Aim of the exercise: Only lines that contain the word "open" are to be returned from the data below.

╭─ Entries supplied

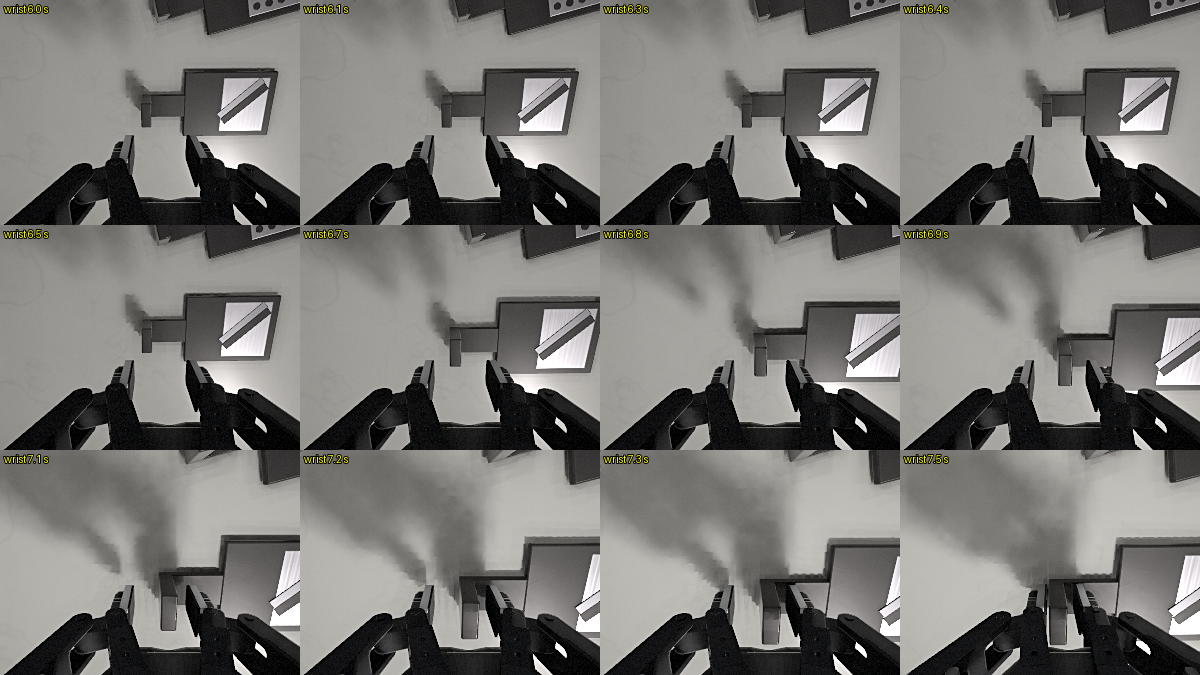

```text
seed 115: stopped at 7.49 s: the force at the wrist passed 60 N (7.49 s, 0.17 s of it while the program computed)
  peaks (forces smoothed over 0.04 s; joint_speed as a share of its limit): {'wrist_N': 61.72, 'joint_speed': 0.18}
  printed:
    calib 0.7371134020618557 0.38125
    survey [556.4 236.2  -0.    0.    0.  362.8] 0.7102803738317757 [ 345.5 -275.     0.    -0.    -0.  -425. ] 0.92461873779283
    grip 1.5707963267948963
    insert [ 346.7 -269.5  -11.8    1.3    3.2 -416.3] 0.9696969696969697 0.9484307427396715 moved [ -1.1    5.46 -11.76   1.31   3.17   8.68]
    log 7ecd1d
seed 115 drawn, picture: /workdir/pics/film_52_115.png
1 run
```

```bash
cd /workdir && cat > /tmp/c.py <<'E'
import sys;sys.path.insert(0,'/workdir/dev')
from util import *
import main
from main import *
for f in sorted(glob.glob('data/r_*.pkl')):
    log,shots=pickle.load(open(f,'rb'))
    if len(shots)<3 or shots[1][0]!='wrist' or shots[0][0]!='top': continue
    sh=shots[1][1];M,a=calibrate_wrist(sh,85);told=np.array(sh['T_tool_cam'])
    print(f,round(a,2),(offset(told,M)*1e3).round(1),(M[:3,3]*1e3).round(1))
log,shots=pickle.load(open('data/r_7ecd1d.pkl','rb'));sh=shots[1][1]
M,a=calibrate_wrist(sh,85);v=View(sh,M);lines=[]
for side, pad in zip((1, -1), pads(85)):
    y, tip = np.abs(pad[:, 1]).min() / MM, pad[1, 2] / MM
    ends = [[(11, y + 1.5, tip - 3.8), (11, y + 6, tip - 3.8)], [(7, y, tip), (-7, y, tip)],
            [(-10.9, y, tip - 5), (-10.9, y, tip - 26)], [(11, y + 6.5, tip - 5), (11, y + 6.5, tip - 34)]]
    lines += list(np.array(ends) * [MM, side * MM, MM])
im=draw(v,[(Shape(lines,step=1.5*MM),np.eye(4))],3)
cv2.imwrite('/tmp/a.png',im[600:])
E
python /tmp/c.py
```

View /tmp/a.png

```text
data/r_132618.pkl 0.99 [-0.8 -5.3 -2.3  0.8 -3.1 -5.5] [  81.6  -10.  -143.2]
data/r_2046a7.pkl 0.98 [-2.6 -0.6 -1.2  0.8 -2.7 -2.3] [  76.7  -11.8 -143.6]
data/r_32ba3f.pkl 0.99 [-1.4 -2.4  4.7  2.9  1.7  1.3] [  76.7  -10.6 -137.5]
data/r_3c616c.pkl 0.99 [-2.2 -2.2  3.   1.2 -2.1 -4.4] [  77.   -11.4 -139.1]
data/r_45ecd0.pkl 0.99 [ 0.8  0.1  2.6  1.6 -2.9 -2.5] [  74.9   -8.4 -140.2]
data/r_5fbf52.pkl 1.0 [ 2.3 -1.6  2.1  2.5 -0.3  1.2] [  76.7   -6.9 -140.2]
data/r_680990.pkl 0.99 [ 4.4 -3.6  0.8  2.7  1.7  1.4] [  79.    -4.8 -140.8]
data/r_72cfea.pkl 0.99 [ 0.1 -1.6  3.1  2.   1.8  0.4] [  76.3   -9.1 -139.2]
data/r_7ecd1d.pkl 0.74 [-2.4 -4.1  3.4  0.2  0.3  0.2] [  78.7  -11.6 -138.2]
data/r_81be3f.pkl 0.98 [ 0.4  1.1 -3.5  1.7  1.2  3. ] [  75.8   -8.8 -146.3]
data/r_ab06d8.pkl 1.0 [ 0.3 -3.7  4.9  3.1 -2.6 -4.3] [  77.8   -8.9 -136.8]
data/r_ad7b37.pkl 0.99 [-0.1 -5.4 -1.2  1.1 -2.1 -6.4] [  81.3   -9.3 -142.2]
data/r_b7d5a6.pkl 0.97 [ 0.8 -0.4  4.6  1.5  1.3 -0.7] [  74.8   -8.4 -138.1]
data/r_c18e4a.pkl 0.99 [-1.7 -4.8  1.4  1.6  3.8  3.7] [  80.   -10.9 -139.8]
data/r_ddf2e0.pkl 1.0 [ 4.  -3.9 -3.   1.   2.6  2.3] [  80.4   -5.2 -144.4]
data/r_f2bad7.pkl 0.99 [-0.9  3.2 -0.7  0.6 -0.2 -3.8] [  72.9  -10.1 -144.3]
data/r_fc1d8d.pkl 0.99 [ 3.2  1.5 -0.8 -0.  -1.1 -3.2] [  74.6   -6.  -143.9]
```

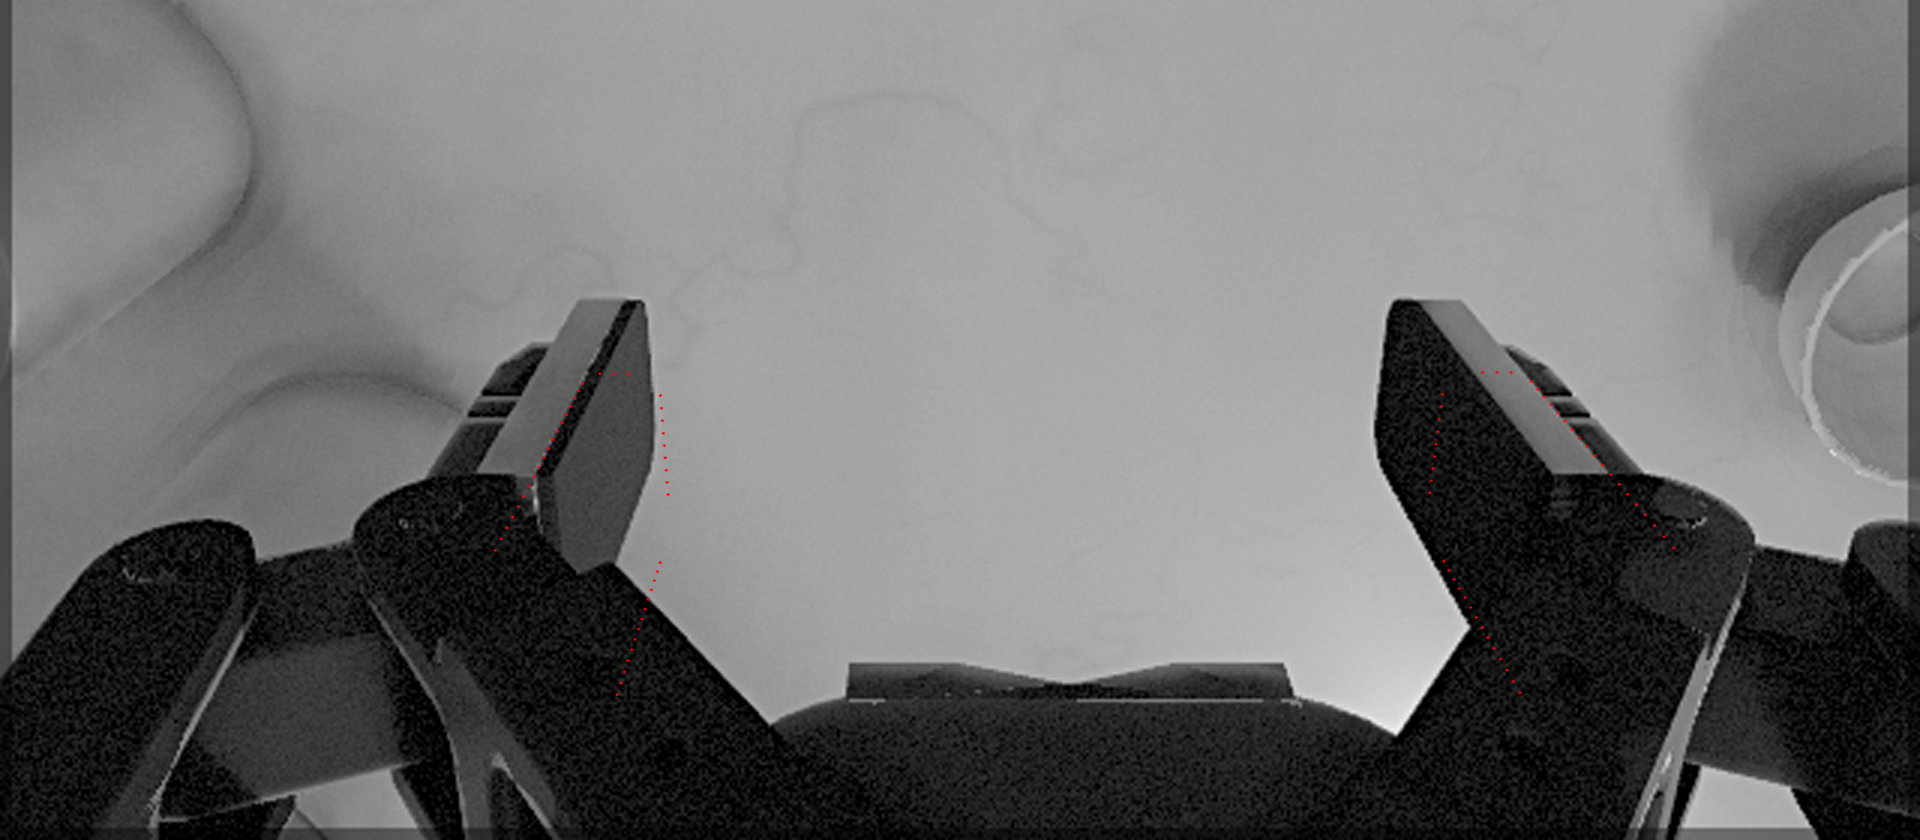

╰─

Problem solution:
    log,shots=pickle.load(open(f,'rb'))
log,shots=pickle.load(open('data/r_7ecd1d.pkl','rb'));sh=shots[1][1]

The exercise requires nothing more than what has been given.